幸而被半山腰的树木层层拦阻,车子没有彻底坠毁,但已严重变形。

驾驶位的董哥伤得最重。

迟昭原本坐在副驾,事故发生后,她被卡在一个缝隙里动弹不得。

她看不到董哥的样子,只有耳朵还能探测周围的情况。

起初,董哥还能断续发出呻吟,向外求救。

可随着雨势越来越猛,他的声音渐渐微弱下去,最终彻底消失在不断砸向车顶的雨声中。

缓慢渗进四肢百骸的寒意,迟昭听到有人在说话。

她知道有人来救他们了。

可头顶的雨一直在下,仿佛永远都不会停。

事件经过很简单,几句话就能说清。

大概只有亲历过的人,才懂等待的漫长。

迟昭还是第一次跟人详细讲起那天的经过。

“董哥人挺好的,他老说我比他女儿大不了几岁,一直很照顾我。”

“后来在医院养伤,有一天晚上我梦到我爸妈。”

“当年他们在山里遇到了泥石流,梦里,他们也像董哥那样,在车里一点点没有了呼吸。”

岑述白抱住她。

“那个梦好真实,那雨声就像催命符,把爸爸妈妈带走了。”

迟昭自己都没发现自己流了眼泪。

岑述白怪自己嘴笨,说不出一句安慰的话。

他轻轻为她拭去泪水:“都过去了。”

“岑述白,你说要陪我一起的。”

“嗯。”

岑述白的承诺都很简单,往往只有一个单音节,可他都做到了。

*

在农场的这几天,迟昭好像回到了榕溪镇的日子。

睡到自然醒,吃新鲜的鸡蛋蔬菜做的早餐。
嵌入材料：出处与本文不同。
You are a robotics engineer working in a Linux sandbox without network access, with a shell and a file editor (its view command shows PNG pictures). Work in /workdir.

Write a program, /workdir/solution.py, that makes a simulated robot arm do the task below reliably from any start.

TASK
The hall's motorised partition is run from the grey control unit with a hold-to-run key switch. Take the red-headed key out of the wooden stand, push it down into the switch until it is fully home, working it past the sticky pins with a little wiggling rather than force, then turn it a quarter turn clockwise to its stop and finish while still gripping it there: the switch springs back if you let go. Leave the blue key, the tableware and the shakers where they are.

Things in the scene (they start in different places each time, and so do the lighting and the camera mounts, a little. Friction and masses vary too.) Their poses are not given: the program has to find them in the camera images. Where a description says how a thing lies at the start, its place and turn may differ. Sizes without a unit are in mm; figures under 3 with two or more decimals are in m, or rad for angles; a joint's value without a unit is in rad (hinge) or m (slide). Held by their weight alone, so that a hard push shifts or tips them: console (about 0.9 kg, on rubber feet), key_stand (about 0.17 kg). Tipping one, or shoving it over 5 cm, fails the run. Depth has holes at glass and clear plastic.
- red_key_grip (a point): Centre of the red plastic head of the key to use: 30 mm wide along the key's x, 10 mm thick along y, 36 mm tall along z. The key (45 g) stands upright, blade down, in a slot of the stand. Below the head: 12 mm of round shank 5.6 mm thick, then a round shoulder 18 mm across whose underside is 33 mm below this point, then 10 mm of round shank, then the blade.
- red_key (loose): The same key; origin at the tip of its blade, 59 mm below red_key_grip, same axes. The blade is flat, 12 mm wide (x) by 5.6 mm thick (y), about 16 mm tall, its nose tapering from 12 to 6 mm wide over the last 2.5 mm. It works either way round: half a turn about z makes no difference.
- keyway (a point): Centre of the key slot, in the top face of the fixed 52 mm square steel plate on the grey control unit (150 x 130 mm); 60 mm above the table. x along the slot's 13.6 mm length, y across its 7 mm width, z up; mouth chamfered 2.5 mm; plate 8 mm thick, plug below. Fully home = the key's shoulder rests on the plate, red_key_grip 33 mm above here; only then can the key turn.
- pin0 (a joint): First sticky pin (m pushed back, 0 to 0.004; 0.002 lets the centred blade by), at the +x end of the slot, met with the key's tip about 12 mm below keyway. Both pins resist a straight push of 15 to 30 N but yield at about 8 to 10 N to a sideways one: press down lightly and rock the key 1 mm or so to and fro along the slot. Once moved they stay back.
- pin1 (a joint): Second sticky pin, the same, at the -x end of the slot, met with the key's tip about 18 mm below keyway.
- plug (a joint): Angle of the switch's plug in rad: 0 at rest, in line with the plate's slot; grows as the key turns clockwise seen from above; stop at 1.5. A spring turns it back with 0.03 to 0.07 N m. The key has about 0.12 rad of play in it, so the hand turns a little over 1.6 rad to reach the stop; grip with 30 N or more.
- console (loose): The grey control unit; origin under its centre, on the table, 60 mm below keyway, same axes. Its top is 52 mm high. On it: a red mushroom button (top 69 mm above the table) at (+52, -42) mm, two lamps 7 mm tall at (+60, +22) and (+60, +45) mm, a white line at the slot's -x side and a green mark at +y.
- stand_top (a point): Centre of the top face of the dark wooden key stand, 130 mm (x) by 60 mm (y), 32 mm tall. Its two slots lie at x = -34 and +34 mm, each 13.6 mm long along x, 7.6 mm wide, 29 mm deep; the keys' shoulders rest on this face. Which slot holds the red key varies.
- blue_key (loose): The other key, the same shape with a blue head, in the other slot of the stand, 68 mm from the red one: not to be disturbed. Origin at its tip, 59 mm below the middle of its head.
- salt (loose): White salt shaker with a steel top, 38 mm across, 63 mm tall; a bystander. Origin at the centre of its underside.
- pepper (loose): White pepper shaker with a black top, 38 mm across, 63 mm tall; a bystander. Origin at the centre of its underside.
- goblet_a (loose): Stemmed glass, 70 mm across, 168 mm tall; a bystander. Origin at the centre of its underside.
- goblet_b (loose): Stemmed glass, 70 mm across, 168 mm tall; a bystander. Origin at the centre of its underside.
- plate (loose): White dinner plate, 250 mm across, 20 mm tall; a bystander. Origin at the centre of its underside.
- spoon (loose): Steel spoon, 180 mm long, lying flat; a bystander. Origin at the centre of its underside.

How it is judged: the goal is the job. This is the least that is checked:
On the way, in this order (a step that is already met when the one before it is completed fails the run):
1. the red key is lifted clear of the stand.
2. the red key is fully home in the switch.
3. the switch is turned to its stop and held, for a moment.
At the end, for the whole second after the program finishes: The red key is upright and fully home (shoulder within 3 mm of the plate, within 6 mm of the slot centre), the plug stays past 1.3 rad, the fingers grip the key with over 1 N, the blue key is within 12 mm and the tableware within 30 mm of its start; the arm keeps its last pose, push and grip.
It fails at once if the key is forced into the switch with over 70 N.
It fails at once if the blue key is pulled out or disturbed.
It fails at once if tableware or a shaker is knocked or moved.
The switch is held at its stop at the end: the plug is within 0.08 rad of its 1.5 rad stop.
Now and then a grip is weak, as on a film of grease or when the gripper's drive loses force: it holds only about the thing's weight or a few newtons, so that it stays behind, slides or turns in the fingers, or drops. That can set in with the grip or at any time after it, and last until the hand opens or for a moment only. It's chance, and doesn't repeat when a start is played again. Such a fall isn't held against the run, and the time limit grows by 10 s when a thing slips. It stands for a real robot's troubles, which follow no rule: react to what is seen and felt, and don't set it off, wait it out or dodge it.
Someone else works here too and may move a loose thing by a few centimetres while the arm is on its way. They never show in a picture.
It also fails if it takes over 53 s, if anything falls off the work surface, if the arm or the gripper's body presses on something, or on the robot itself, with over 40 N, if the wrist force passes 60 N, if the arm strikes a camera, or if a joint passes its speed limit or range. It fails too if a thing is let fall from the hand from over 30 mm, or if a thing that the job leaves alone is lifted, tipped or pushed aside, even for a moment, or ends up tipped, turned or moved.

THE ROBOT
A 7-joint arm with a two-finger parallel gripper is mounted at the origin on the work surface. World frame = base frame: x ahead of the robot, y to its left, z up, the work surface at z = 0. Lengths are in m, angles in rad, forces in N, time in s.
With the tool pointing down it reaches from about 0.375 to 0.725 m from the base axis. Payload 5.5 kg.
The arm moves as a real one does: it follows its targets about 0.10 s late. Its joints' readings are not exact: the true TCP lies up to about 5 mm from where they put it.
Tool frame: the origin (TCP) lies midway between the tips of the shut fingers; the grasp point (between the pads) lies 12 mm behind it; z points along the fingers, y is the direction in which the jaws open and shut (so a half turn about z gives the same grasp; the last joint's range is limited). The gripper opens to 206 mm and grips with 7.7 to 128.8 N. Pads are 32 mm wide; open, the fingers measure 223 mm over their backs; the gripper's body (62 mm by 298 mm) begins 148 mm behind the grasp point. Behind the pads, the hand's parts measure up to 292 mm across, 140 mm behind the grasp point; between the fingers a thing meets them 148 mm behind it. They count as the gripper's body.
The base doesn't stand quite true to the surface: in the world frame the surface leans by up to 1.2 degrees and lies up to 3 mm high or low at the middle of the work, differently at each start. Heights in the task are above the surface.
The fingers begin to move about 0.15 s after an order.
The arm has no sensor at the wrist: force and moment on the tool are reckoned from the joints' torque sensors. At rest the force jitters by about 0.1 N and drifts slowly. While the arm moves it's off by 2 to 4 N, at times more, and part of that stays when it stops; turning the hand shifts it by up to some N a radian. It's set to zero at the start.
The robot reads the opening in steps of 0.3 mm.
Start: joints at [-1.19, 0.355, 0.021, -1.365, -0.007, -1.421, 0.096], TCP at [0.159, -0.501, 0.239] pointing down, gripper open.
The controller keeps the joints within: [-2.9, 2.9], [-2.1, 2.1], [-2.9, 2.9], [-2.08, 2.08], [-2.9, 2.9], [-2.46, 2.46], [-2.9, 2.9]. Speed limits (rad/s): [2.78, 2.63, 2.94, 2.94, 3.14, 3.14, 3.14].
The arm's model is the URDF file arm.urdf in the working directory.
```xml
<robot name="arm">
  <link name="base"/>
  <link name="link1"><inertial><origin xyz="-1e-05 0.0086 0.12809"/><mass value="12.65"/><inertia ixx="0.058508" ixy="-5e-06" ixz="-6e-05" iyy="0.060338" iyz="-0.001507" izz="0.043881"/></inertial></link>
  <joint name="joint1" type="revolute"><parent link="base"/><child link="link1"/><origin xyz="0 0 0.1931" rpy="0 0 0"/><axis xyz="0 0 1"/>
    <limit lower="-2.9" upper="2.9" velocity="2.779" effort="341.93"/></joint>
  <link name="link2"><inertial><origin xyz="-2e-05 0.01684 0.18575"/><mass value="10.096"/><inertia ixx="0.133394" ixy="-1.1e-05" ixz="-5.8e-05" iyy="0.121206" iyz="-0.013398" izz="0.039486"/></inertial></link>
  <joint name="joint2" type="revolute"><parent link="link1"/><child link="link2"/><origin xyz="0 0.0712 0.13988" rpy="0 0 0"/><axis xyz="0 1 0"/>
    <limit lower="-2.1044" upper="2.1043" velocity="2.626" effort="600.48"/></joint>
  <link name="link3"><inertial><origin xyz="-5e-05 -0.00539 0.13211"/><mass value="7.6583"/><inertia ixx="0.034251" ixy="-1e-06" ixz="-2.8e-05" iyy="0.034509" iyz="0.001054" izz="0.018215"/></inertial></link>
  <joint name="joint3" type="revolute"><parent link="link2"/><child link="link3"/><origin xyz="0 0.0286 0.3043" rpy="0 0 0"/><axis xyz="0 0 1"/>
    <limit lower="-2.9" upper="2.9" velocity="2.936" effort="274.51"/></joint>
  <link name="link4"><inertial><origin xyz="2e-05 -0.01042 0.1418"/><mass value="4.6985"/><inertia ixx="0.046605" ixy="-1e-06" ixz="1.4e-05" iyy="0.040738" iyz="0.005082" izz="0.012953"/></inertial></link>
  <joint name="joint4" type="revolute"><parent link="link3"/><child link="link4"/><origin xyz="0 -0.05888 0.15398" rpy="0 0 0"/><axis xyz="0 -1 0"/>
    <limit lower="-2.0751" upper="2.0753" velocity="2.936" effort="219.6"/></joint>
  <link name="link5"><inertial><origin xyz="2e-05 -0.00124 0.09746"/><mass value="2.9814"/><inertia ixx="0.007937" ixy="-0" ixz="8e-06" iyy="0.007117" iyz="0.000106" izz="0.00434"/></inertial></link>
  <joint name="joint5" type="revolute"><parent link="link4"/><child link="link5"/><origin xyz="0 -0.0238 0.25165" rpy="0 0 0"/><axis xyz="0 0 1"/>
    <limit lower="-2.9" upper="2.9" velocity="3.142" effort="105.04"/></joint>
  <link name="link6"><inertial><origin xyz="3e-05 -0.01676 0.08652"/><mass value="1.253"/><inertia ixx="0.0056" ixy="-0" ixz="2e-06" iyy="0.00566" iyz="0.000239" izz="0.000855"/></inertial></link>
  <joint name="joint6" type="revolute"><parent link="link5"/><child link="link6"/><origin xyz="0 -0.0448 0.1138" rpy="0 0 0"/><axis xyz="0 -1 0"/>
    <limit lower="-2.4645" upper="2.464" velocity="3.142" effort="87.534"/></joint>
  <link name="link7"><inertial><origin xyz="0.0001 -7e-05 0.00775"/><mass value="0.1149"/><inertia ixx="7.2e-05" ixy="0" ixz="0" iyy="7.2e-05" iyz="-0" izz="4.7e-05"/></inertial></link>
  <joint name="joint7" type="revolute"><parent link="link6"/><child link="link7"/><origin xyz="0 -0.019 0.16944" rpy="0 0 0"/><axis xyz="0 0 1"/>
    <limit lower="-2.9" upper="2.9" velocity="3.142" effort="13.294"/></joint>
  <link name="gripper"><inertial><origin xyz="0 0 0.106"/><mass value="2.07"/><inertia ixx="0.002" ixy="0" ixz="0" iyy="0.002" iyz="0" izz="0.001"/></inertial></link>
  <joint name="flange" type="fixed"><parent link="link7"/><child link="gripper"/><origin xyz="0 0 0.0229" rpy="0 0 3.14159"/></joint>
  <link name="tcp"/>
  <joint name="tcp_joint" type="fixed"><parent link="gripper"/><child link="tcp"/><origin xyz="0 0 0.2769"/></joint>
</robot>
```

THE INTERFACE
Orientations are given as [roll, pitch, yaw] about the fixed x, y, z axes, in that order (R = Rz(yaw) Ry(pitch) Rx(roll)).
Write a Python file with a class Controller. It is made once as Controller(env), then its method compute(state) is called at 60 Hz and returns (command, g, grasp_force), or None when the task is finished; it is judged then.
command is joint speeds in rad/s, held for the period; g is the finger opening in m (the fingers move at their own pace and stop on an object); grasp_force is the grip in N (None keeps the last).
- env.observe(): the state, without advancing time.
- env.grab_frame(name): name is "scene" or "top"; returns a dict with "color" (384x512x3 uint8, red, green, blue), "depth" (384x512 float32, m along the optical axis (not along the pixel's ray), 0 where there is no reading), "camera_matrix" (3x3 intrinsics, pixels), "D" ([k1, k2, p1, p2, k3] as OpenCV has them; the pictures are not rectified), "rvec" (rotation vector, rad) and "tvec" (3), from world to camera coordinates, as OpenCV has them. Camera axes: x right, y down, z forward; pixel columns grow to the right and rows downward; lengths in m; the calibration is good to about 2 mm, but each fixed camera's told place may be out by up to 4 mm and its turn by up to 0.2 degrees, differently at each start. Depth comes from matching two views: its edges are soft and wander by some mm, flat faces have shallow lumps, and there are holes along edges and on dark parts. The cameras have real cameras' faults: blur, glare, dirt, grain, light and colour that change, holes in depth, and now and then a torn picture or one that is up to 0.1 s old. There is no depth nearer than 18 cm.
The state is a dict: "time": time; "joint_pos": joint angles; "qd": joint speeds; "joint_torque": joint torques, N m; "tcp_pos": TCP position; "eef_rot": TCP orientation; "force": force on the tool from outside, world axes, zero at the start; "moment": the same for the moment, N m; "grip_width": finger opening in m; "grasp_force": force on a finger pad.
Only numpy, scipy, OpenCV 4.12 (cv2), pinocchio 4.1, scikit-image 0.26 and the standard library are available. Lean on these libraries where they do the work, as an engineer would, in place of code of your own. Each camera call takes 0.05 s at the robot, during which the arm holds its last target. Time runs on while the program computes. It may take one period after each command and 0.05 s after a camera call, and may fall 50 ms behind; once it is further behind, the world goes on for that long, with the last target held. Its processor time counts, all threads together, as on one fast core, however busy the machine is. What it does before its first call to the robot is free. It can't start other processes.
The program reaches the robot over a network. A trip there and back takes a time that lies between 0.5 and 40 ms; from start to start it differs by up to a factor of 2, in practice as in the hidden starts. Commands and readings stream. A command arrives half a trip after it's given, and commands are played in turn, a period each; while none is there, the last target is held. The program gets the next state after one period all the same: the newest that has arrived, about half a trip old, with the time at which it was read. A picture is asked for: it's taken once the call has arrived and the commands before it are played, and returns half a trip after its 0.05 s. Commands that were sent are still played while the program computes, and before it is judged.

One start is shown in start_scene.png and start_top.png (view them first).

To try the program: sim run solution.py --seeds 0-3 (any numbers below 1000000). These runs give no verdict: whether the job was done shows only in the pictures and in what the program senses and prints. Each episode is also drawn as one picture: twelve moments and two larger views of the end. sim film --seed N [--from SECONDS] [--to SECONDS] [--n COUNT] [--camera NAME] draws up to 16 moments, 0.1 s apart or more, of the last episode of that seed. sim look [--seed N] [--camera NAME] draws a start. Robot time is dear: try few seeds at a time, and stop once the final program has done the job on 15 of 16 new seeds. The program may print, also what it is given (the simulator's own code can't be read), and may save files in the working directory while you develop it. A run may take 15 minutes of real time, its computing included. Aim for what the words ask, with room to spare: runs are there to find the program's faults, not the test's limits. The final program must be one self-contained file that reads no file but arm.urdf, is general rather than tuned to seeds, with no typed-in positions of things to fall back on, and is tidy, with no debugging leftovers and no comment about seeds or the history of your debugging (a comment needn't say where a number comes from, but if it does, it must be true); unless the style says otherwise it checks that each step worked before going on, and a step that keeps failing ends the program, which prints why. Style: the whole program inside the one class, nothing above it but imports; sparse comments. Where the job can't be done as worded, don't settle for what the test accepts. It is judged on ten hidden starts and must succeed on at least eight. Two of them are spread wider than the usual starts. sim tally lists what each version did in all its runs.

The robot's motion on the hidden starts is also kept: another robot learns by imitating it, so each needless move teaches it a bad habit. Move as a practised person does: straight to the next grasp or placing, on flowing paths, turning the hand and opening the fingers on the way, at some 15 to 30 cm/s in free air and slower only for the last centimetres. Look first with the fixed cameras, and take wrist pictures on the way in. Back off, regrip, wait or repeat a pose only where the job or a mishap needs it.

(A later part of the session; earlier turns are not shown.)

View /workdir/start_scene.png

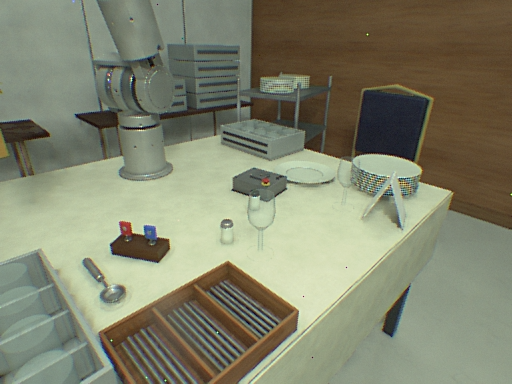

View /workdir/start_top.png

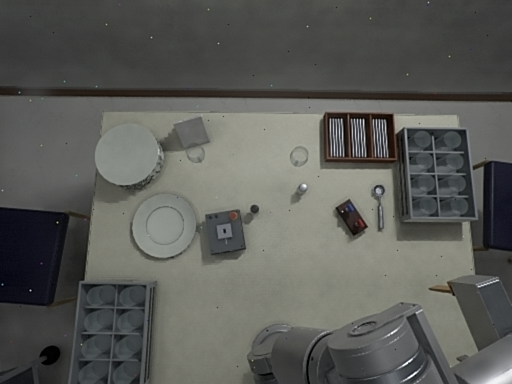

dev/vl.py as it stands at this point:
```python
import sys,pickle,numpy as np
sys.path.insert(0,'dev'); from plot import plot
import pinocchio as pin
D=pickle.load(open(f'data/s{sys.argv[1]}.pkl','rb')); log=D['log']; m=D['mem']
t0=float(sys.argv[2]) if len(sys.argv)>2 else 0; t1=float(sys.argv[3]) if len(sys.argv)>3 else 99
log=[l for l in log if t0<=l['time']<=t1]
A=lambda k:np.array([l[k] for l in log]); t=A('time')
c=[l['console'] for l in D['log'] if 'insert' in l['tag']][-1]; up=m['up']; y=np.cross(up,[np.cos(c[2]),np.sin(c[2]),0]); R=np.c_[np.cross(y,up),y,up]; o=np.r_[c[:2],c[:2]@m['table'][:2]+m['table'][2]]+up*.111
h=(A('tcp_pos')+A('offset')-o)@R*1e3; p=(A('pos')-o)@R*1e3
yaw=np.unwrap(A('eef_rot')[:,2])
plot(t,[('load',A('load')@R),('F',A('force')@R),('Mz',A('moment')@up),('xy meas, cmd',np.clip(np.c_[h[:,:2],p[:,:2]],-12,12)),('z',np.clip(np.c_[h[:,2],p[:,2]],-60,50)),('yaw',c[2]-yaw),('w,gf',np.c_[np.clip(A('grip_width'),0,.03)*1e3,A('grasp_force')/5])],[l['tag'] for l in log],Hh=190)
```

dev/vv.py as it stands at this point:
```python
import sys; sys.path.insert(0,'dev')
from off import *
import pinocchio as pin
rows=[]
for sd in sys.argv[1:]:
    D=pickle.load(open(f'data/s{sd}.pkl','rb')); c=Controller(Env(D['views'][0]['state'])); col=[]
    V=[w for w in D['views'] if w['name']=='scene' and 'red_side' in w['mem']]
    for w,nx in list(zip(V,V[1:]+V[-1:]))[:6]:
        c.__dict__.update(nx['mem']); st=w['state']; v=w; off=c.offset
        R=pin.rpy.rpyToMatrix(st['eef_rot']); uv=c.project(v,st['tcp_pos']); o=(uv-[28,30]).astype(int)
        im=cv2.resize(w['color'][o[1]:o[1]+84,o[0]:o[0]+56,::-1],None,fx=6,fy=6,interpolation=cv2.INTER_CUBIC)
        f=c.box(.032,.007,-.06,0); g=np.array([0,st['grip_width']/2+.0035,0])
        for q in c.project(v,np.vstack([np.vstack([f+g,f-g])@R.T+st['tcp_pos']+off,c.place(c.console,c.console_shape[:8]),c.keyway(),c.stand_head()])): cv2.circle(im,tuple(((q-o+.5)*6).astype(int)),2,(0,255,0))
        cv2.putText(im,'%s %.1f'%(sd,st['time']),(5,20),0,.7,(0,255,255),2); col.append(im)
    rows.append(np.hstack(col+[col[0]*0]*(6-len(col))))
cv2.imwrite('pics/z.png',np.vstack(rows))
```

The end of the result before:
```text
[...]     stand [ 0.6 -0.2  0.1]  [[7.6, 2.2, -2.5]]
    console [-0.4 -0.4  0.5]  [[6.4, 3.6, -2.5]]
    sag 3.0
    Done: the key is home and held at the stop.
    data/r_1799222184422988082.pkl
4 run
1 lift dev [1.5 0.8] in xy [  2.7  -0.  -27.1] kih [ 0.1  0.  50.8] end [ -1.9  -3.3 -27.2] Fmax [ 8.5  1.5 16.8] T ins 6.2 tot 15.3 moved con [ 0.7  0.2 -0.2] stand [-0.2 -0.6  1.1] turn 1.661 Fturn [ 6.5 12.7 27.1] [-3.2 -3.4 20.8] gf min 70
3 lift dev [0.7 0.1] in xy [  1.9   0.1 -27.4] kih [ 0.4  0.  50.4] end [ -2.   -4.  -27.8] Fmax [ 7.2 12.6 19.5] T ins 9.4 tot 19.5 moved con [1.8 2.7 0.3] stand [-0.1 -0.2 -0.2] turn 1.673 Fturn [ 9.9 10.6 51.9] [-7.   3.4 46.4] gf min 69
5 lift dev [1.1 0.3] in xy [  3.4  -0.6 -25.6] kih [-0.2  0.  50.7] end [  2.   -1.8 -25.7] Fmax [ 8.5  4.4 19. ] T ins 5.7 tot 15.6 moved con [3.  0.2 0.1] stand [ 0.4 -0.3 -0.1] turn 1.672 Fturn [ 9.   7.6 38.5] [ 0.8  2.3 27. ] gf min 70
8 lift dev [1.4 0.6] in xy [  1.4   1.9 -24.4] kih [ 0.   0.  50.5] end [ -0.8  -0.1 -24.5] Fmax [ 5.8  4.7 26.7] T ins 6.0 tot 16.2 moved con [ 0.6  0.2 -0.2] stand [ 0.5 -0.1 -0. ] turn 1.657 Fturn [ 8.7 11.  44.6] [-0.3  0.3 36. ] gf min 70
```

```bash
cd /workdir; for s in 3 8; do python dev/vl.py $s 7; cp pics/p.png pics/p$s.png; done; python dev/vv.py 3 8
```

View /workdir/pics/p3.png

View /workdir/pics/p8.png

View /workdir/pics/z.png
白天要么去镇上溜达转转,要么在农场里帮忙。

捡鸡蛋、摘菜、拔草,采果子,或者跟农场的工作人员一起做果酱,岑述白有别的工作要忙时,迟昭也能自得其乐。

但这里的日子跟在榕溪镇时还是有不一样的。

现在有岑述白。

他们有了新的约定。

偶尔有小雨,没有大到淋湿自己,他们会继续当下的事情。

比如散步,比如在果林干活。

雨丝细碎绵密,淅淅沥沥地洒在叶片上。雨水在叶面上汇聚、滑落、坠落,‘嗒’地一声,在地面上绽开,又洇入土地。

偶有角度刁钻的水珠恰好就落入迟昭的头顶或后颈,冰得她大叫一声。

这种时候,岑述白只会在旁边看她笑话。

迟昭自带冰凉,把手伸到他脖子里,强行“同患难”。

来之前,她庆幸自己带了相机。

在这里度过的几天,她却一次都没把相机拿出来拍照。

岑述白问她会不会遗憾。

“有什么好遗憾的,以后再来呗。”

“再说,带着相机出去,太像在工作了。这是我们的假期哎。”

她总是不经意地提起以后,这让岑述白沉溺。

岑述白的生活就这样被点亮了。

“嗯。”

*

落地京州已经黄昏时分。

几天时间,恍如隔世。

岑述白灰溜溜地离开,再回来时,突然就有了正大光明去迟昭家的身份。

上了出租车,岑述白自觉地给司机报了地址,谁都没有觉得有什么不对。

在小区附近随便对付了口晚饭。

到了家,岑述白理所当然地把他的行李箱推到迟昭的房间,并要求她在衣柜里给自己挪一个空间出来时,迟昭回过味来:“路上一句话不说,就怕我撵你回酒店住?”

他得逞地笑:“等你反应过来,我怕是就到不了这儿了。”

岑述白跟他的箱子站在一起等她发话。